Asian stock markets declined on Friday as investors pulled back from risk assets, pressured by concerns over elevated technology valuations and persistent geopolitical tensions in the Middle East. Despite strong quarterly earnings from AI giant Nvidia, market sentiment remained cautious, driving demand for safe-haven assets such as the Japanese yen, U.S. Treasuries, and gold.
Japan’s Nikkei index dropped 0.8%, tracking overnight losses on Wall Street, while MSCI’s broad Asia-Pacific index outside Japan fell 0.4%. Nvidia reported better-than-expected January-quarter results and issued an upbeat revenue forecast, yet investors appeared reluctant to push the stock higher at its current valuation. U.S. equity futures also edged lower in Asian trading, with S&P 500 E-minis down 0.41% and Nasdaq 100 E-minis off 0.36%, reflecting broader caution around AI stocks and tech sector valuations.
Geopolitical uncertainty further dampened investor confidence. Talks between the United States and Iran over Tehran’s nuclear program showed tentative progress, according to Oman’s foreign minister, but no clear breakthrough emerged. Markets continue to price in the risk of potential U.S. military action, keeping oil prices volatile. U.S. crude rose slightly to $65.27 per barrel as traders adopted a wait-and-see approach.
Currency markets showed modest movement. The dollar index inched up to 97.77, while the yen strengthened 0.2% to 155.86 per dollar.

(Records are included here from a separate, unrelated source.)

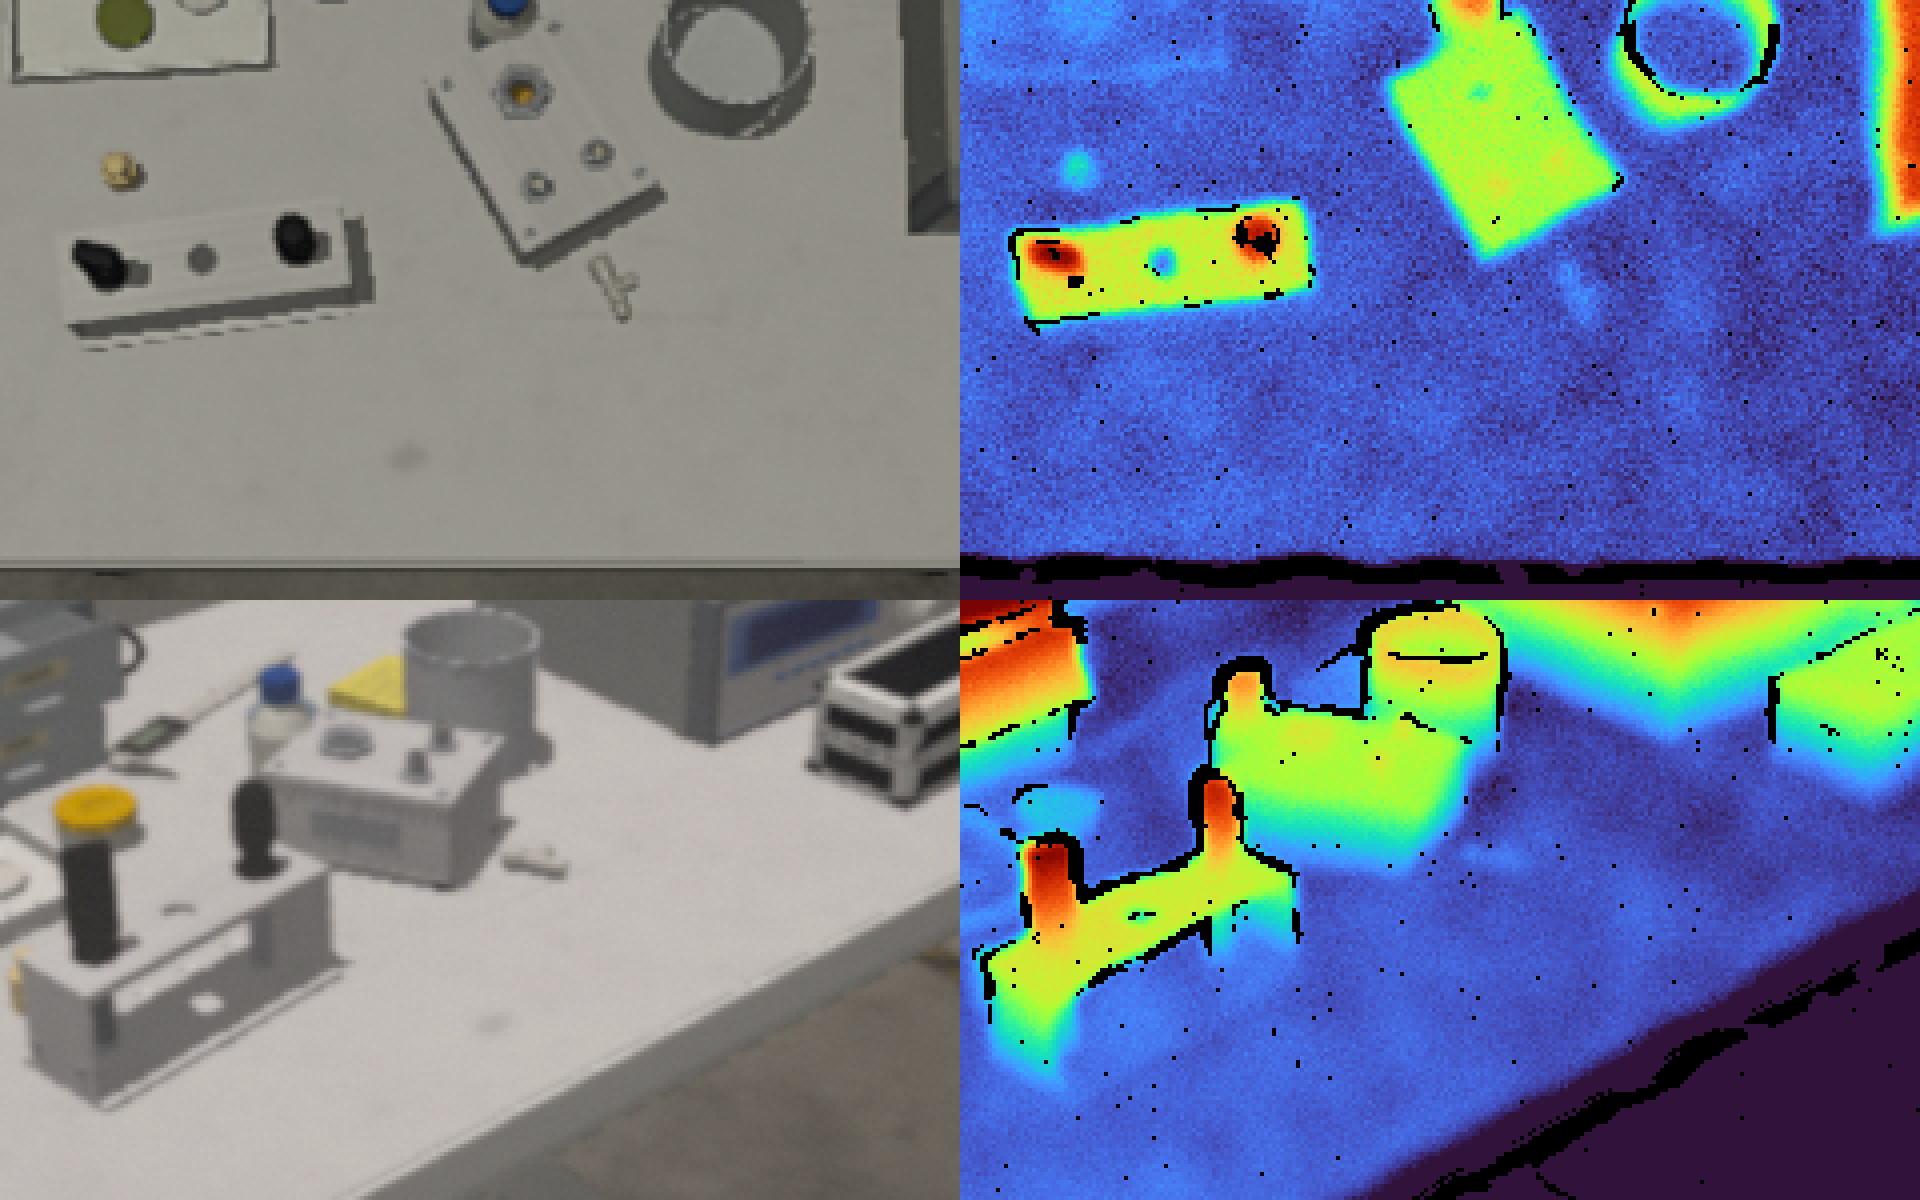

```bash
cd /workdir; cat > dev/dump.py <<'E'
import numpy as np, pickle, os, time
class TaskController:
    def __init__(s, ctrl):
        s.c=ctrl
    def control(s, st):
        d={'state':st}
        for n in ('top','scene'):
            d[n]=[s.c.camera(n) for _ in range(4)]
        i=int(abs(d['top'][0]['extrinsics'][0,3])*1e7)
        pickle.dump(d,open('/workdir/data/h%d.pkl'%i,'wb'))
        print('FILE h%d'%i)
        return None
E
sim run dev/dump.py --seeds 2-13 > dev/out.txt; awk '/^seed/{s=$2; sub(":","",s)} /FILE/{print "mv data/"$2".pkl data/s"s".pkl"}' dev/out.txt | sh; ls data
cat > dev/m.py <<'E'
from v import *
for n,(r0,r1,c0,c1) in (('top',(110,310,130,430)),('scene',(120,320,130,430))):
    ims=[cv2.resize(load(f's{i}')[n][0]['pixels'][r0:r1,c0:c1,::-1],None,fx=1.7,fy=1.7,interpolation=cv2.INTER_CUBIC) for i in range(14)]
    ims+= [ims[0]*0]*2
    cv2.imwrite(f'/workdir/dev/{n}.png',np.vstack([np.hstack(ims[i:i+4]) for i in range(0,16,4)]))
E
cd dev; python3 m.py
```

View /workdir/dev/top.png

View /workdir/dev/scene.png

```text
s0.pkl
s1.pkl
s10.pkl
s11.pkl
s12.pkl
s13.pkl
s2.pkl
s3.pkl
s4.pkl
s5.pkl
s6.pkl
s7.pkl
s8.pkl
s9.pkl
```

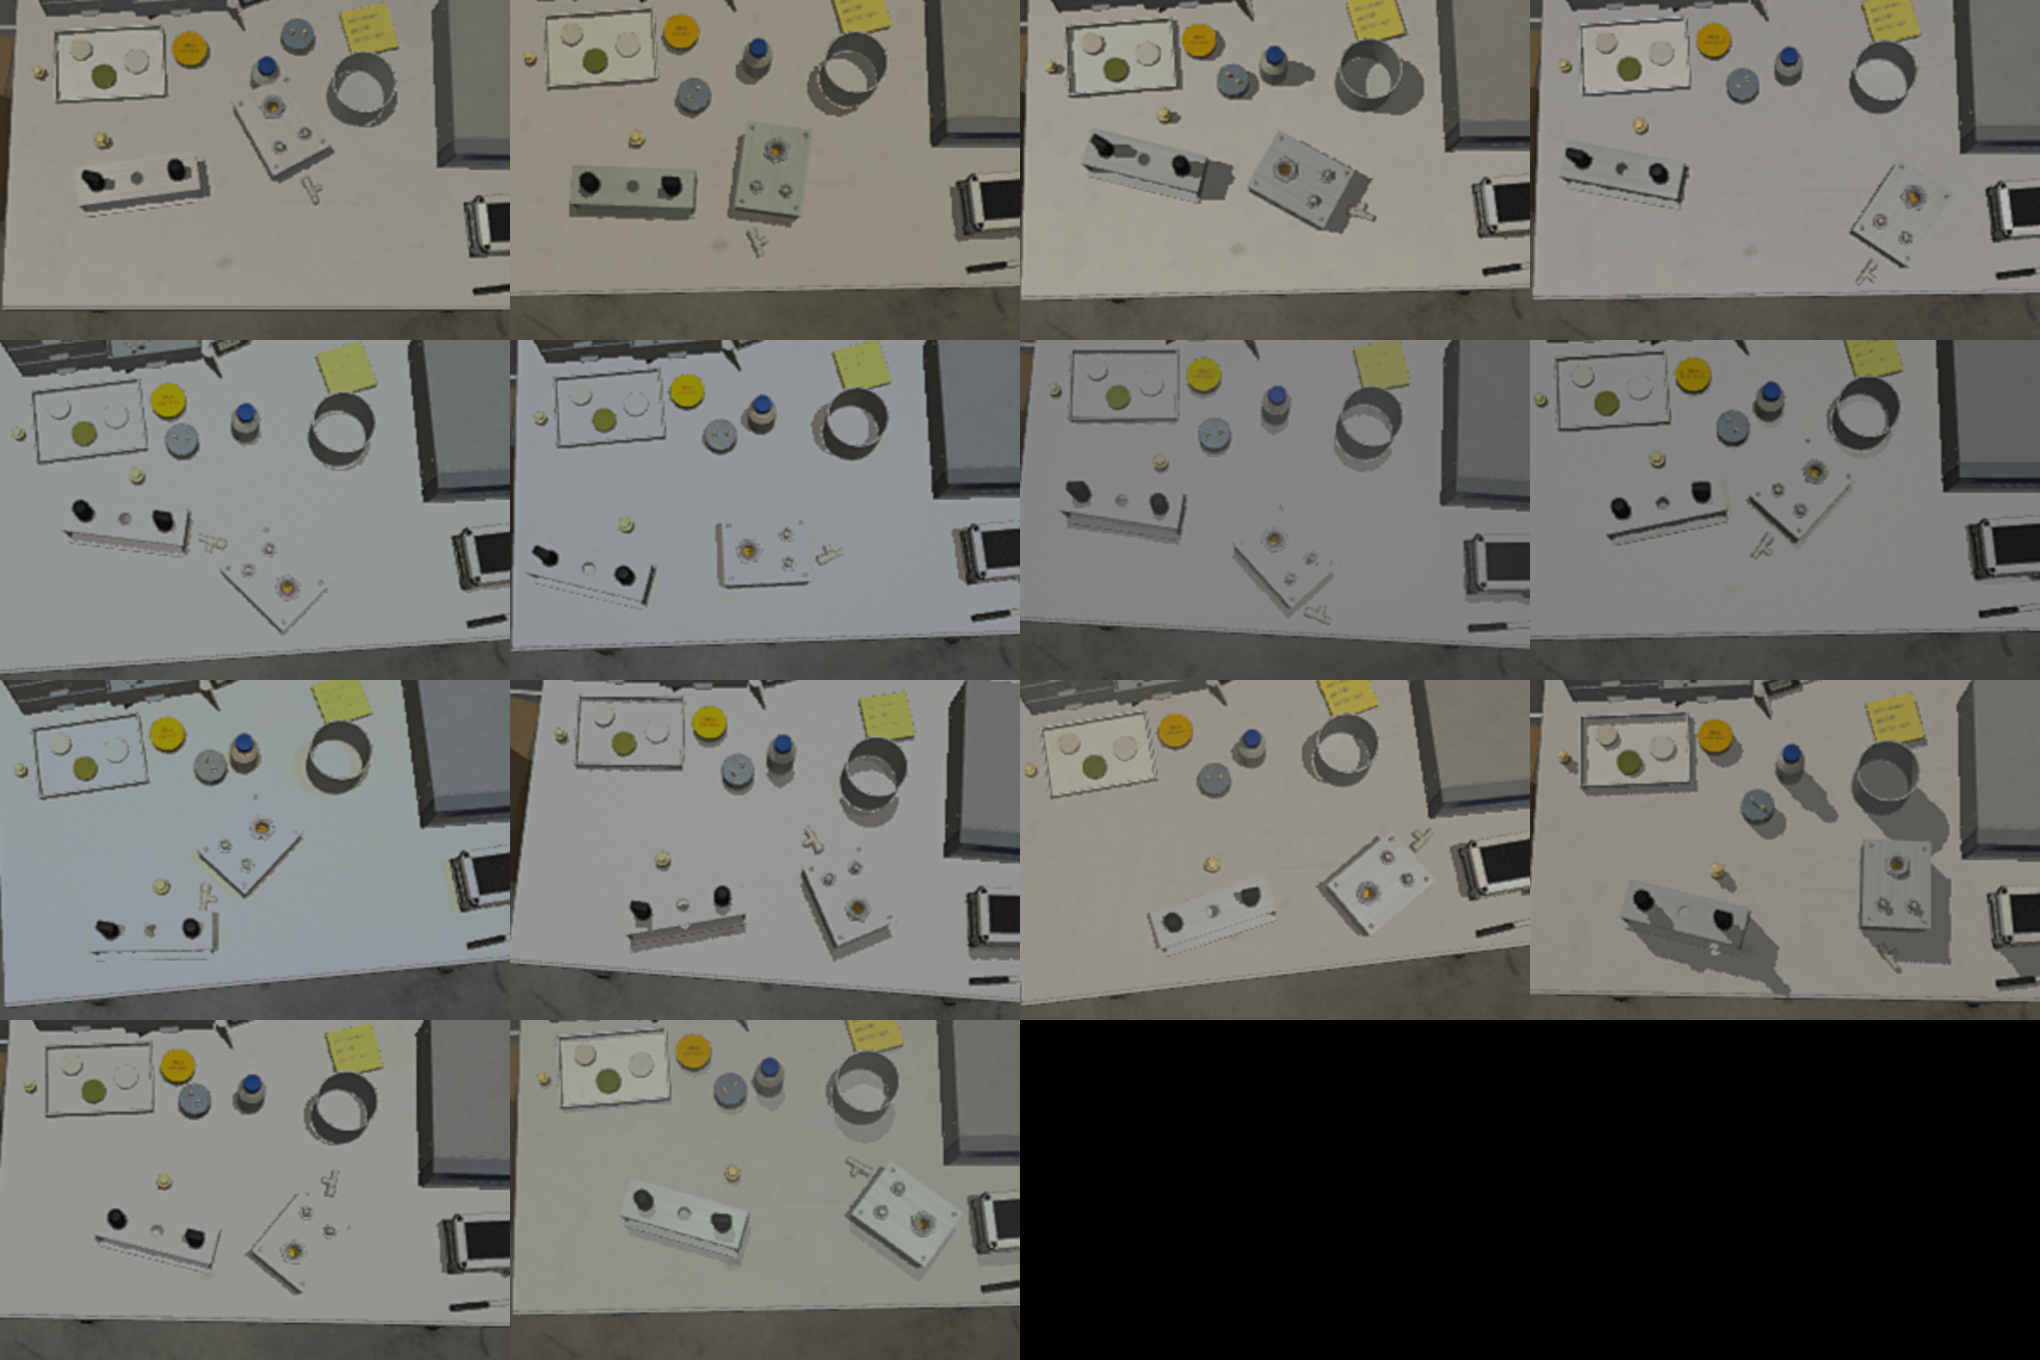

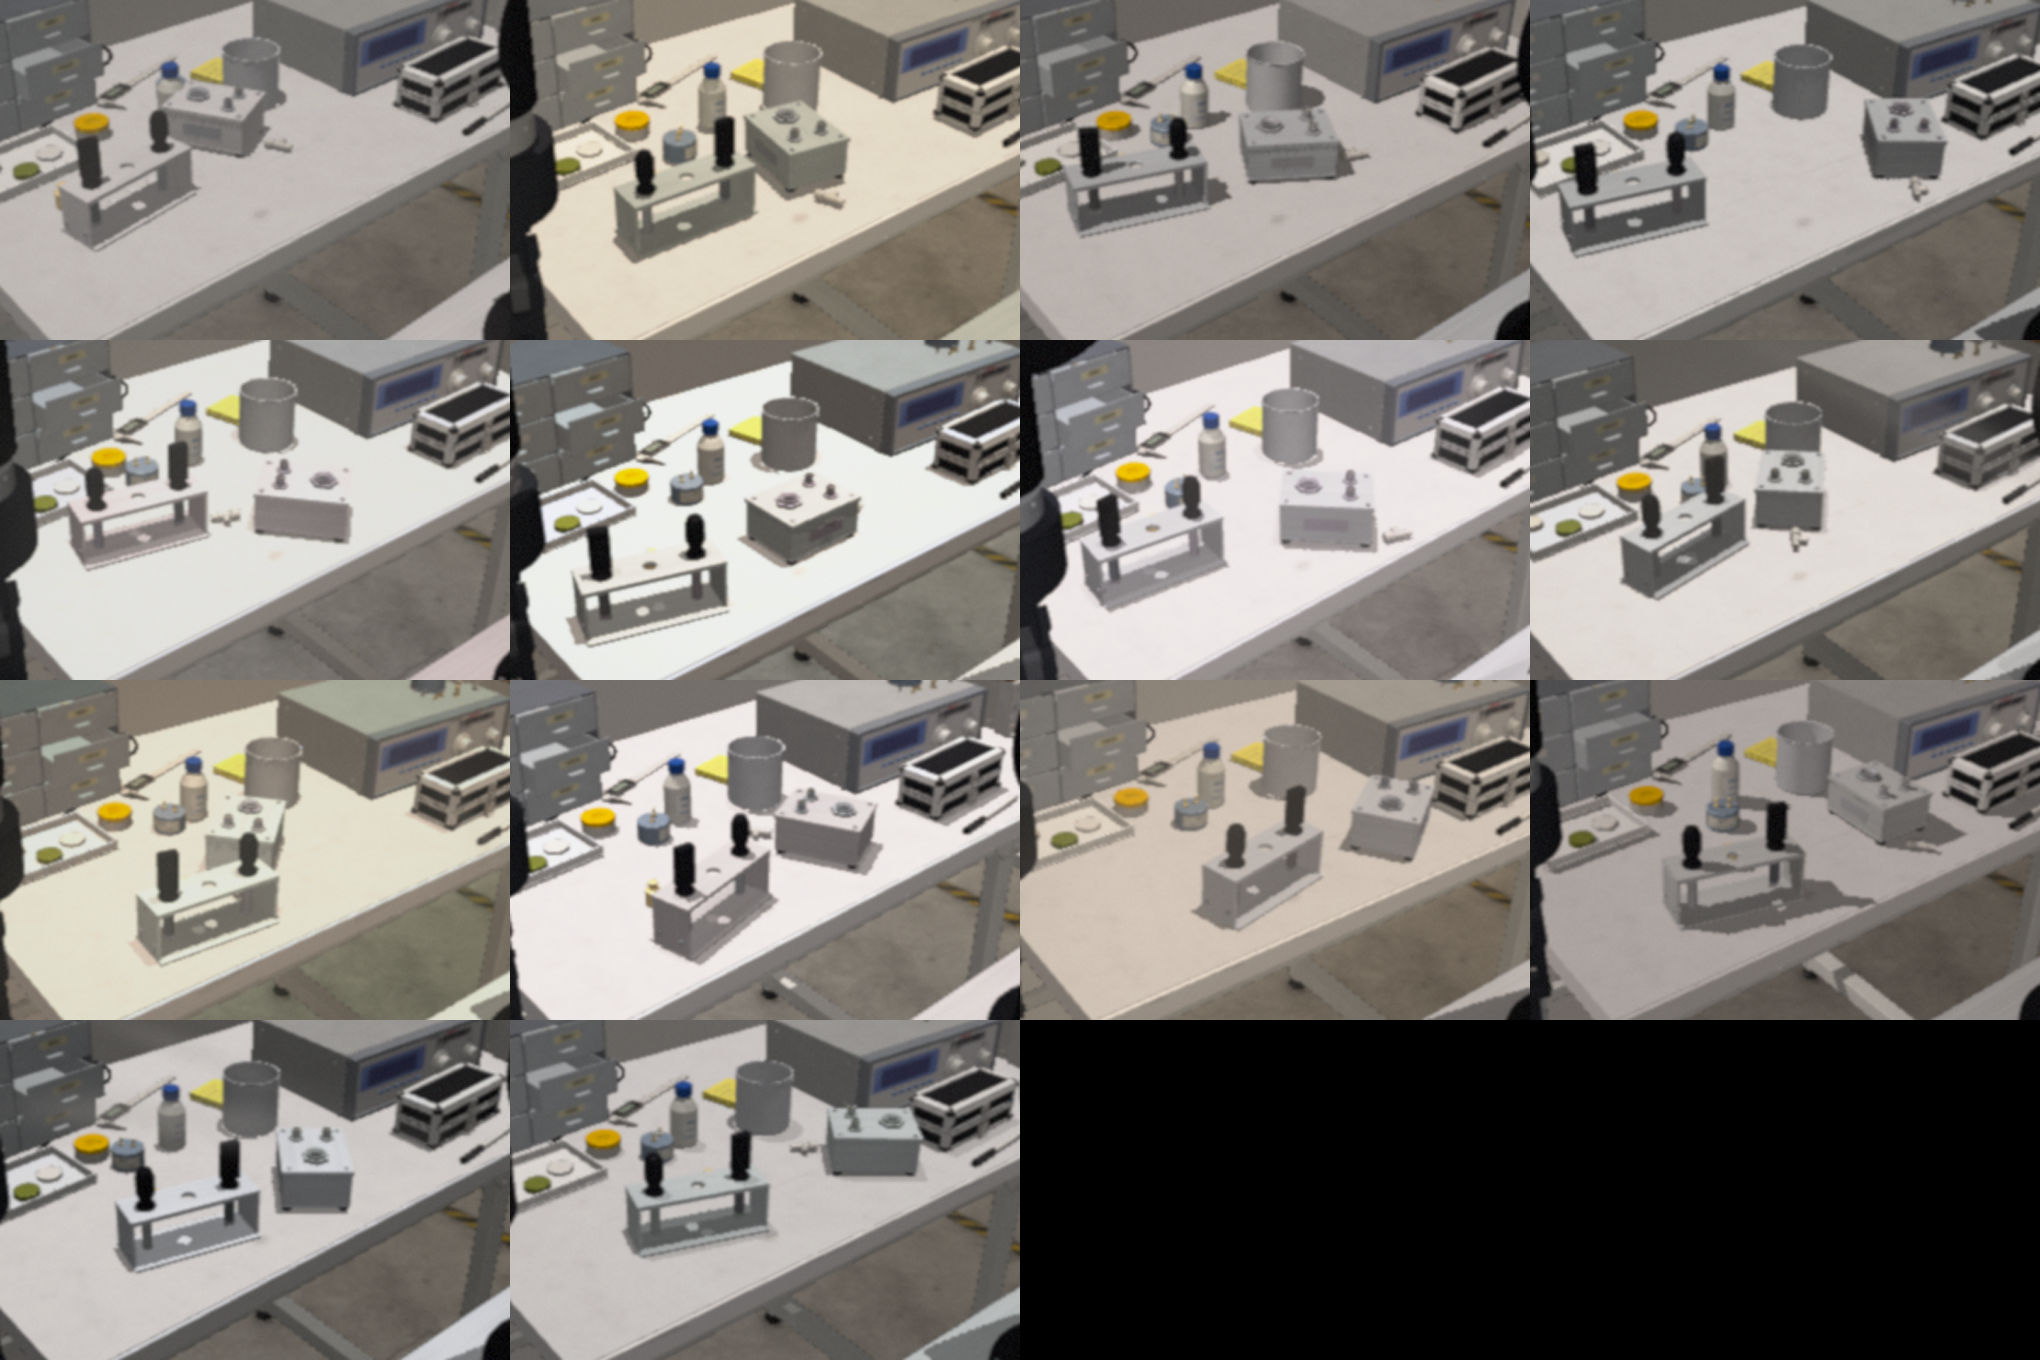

The euro and British pound remained largely stable. U.S. 10-year Treasury yields slipped to 4.002%, signaling ongoing demand for safer assets.
In Asia, economic data from Japan revealed cooling inflation in Tokyo and weaker factory output, complicating the Bank of Japan’s policy outlook. Meanwhile, China’s central bank announced it would remove foreign exchange risk reserves for certain forward contracts, lowering dollar-buying costs and supporting the yuan.
Gold held near recent highs, while cryptocurrencies saw mild declines, with bitcoin trading around $67,290 and ether near $2,016, underscoring broader market caution.